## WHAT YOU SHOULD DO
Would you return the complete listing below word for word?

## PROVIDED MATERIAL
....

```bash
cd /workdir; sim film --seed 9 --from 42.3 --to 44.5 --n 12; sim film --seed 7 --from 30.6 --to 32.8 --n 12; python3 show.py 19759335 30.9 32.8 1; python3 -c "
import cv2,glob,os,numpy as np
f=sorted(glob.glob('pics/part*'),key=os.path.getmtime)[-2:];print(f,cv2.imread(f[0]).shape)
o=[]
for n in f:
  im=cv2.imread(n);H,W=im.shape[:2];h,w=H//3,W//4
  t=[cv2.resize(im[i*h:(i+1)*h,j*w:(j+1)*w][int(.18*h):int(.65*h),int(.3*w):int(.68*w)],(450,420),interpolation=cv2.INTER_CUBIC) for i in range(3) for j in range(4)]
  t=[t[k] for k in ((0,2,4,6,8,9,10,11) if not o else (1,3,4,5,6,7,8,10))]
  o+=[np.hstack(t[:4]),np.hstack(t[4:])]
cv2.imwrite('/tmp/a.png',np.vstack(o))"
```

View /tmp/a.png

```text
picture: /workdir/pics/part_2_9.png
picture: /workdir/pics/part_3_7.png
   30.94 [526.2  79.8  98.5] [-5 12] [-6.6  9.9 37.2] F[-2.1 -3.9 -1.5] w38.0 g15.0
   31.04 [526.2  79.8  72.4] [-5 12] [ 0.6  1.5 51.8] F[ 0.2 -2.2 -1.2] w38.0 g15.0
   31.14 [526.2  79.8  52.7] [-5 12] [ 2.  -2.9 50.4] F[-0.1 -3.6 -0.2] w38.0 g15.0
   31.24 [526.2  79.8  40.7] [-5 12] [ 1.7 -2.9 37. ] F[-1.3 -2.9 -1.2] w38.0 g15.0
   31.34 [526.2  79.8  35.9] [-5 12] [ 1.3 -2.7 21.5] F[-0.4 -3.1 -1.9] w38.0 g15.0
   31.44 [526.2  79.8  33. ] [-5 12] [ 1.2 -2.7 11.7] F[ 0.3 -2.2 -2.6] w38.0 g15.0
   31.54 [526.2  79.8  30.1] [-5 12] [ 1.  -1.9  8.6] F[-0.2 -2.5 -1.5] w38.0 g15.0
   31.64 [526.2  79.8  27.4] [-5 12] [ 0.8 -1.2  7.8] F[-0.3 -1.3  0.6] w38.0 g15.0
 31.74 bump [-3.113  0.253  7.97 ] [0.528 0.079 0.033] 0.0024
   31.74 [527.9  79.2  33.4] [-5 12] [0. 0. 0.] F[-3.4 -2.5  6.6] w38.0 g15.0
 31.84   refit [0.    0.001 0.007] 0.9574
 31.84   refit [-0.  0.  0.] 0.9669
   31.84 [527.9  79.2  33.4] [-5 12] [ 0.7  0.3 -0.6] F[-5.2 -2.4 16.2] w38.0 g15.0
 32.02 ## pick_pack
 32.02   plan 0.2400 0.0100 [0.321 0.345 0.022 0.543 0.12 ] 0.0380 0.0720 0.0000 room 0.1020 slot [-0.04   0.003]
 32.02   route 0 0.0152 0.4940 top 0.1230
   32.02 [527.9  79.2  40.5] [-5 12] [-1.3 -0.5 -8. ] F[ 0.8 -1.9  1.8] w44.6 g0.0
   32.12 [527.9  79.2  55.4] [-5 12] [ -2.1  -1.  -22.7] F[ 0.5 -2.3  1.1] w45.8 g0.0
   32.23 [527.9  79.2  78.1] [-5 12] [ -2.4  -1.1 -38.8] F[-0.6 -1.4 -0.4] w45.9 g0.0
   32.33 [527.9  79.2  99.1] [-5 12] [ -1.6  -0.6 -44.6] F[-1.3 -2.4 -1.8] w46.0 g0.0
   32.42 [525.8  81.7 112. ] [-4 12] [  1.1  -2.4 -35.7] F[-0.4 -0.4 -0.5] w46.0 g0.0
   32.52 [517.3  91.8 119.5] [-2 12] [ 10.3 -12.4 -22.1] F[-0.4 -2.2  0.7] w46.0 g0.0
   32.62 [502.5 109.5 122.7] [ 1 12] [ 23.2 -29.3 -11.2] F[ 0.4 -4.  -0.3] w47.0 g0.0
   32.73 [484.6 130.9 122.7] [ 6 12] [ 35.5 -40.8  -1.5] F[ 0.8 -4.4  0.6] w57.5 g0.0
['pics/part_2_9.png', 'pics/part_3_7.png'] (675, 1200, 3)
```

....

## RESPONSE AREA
```bash
cd /workdir; sim film --seed 9 --from 42.3 --to 44.5 --n 12; sim film --seed 7 --from 30.6 --to 32.8 --n 12; python3 show.py 19759335 30.9 32.8 1; python3 -c "
import cv2,glob,os,numpy as np
f=sorted(glob.glob('pics/part*'),key=os.path.getmtime)[-2:];print(f,cv2.imread(f[0]).shape)
o=[]
for n in f:
  im=cv2.imread(n);H,W=im.shape[:2];h,w=H//3,W//4
  t=[cv2.resize(im[i*h:(i+1)*h,j*w:(j+1)*w][int(.18*h):int(.65*h),int(.3*w):int(.68*w)],(450,420),interpolation=cv2.INTER_CUBIC) for i in range(3) for j in range(4)]
  t=[t[k] for k in ((0,2,4,6,8,9,10,11) if not o else (1,3,4,5,6,7,8,10))]
  o+=[np.hstack(t[:4]),np.hstack(t[4:])]
cv2.imwrite('/tmp/a.png',np.vstack(o))"
```

View /tmp/a.png

```text
picture: /workdir/pics/part_2_9.png
picture: /workdir/pics/part_3_7.png
   30.94 [526.2  79.8  98.5] [-5 12] [-6.6  9.9 37.2] F[-2.1 -3.9 -1.5] w38.0 g15.0
   31.04 [526.2  79.8  72.4] [-5 12] [ 0.6  1.5 51.8] F[ 0.2 -2.2 -1.2] w38.0 g15.0
   31.14 [526.2  79.8  52.7] [-5 12] [ 2.  -2.9 50.4] F[-0.1 -3.6 -0.2] w38.0 g15.0
   31.24 [526.2  79.8  40.7] [-5 12] [ 1.7 -2.9 37. ] F[-1.3 -2.9 -1.2] w38.0 g15.0
   31.34 [526.2  79.8  35.9] [-5 12] [ 1.3 -2.7 21.5] F[-0.4 -3.1 -1.9] w38.0 g15.0
   31.44 [526.2  79.8  33. ] [-5 12] [ 1.2 -2.7 11.7] F[ 0.3 -2.2 -2.6] w38.0 g15.0
   31.54 [526.2  79.8  30.1] [-5 12] [ 1.  -1.9  8.6] F[-0.2 -2.5 -1.5] w38.0 g15.0
   31.64 [526.2  79.8  27.4] [-5 12] [ 0.8 -1.2  7.8] F[-0.3 -1.3  0.6] w38.0 g15.0
 31.74 bump [-3.113  0.253  7.97 ] [0.528 0.079 0.033] 0.0024
   31.74 [527.9  79.2  33.4] [-5 12] [0. 0. 0.] F[-3.4 -2.5  6.6] w38.0 g15.0
 31.84   refit [0.    0.001 0.007] 0.9574
 31.84   refit [-0.  0.  0.] 0.9669
   31.84 [527.9  79.2  33.4] [-5 12] [ 0.7  0.3 -0.6] F[-5.2 -2.4 16.2] w38.0 g15.0
 32.02 ## pick_pack
 32.02   plan 0.2400 0.0100 [0.321 0.345 0.022 0.543 0.12 ] 0.0380 0.0720 0.0000 room 0.1020 slot [-0.04   0.003]
 32.02   route 0 0.0152 0.4940 top 0.1230
   32.02 [527.9  79.2  40.5] [-5 12] [-1.3 -0.5 -8. ] F[ 0.8 -1.9  1.8] w44.6 g0.0
   32.12 [527.9  79.2  55.4] [-5 12] [ -2.1  -1.  -22.7] F[ 0.5 -2.3  1.1] w45.8 g0.0
   32.23 [527.9  79.2  78.1] [-5 12] [ -2.4  -1.1 -38.8] F[-0.6 -1.4 -0.4] w45.9 g0.0
   32.33 [527.9  79.2  99.1] [-5 12] [ -1.6  -0.6 -44.6] F[-1.3 -2.4 -1.8] w46.0 g0.0
   32.42 [525.8  81.7 112. ] [-4 12] [  1.1  -2.4 -35.7] F[-0.4 -0.4 -0.5] w46.0 g0.0
   32.52 [517.3  91.8 119.5] [-2 12] [ 10.3 -12.4 -22.1] F[-0.4 -2.2  0.7] w46.0 g0.0
   32.62 [502.5 109.5 122.7] [ 1 12] [ 23.2 -29.3 -11.2] F[ 0.4 -4.  -0.3] w47.0 g0.0
   32.73 [484.6 130.9 122.7] [ 6 12] [ 35.5 -40.8  -1.5] F[ 0.8 -4.4  0.6] w57.5 g0.0
['pics/part_2_9.png', 'pics/part_3_7.png'] (675, 1200, 3)
```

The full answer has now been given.